A esquerda brasileira paga até hoje um tributo caro à sua incapacidade de se livrar desse DNA antiliberal. Sobram restos mal digeridos de uma herança histórica que parte significativa da esquerda prefere não enfrentar com transparência e honestidade intelectual. Em lugar de um diálogo aberto sobre as contribuições, conflituosamente complementares, do liberalismo e do socialismo democrático às conquistas civilizatórias da humanidade, grande parte da esquerda prefere refugiar-se na pantomima dos punhos erguidos e no ataque robótico ao "neoliberalismo" - como se o liberalismo econômico fosse um só e o liberalismo político, o seu apêndice - e ao "imperialismo americano", como se ainda vivêssemos sob a guerra fria. Ao mesmo tempo, silencia diante de regimes autoritários "de esquerda" e não hesita em agir para enfraquecer processos e instituições que, pertencendo ao liberalismo político clássico em sua origem, se tornaram, pelas lutas sociais, patrimônio das democracias dignas desse nome em qualquer lugar do mundo.
Justiça seja feita a intelectuais eurocomunistas ligados ao antigo PCB que promoveram o debate sobre o liberalismo e o socialismo na primeira metade dos anos 80, ainda na etapa formativa da nova democracia brasileira.
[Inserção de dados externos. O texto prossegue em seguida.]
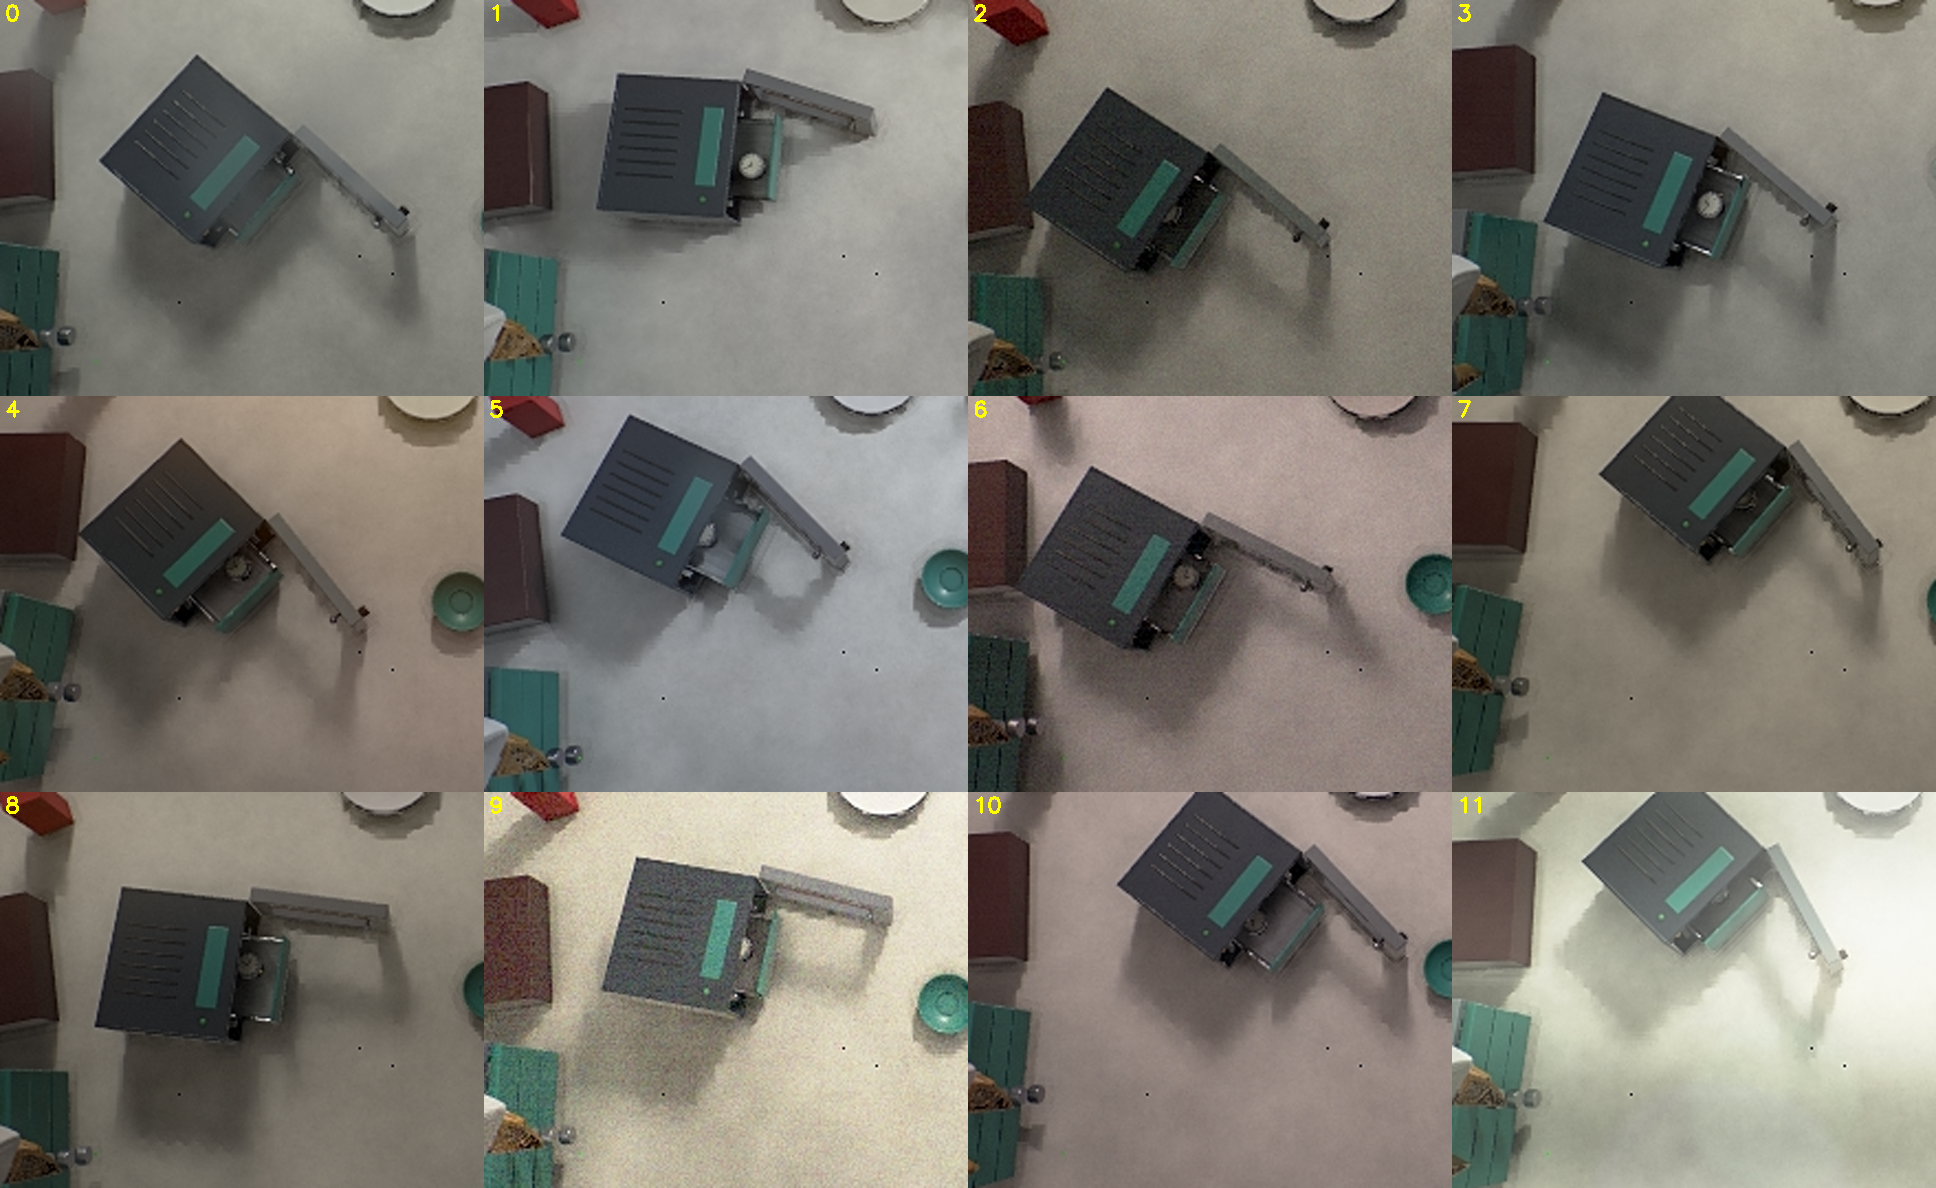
No âmbito do PT, principal partido da esquerda brasileira no pós-64, intelectuais como Francisco Weffort fizeram esforço na mesma direção. O debate, porém, foi posto à margem, substituído pelo empenho na organização da máquina partidária e pelo pragmatismo da luta pelo poder. Tampouco o PSDB colaborou para dar densidade a essa discussão, em que pese a contribuição individual de algumas de suas lideranças.
Se queremos construir um pensamento social e político à altura dos desafios deste século, que mal começa e já coloca novas exigências, precisamos retomar o debate apenas ensaiado sobre o liberalismo e o socialismo, com sensibilidade para as suas manifestações especificamente brasileiras, e acertar as nossas contas com "o curto século 20".
*Sergio Fausto é superintendente executivo do iFHC, colaborador do Latin American Program do Baker Institute of Public Policy da Rice University e é membro do Gacint-USP.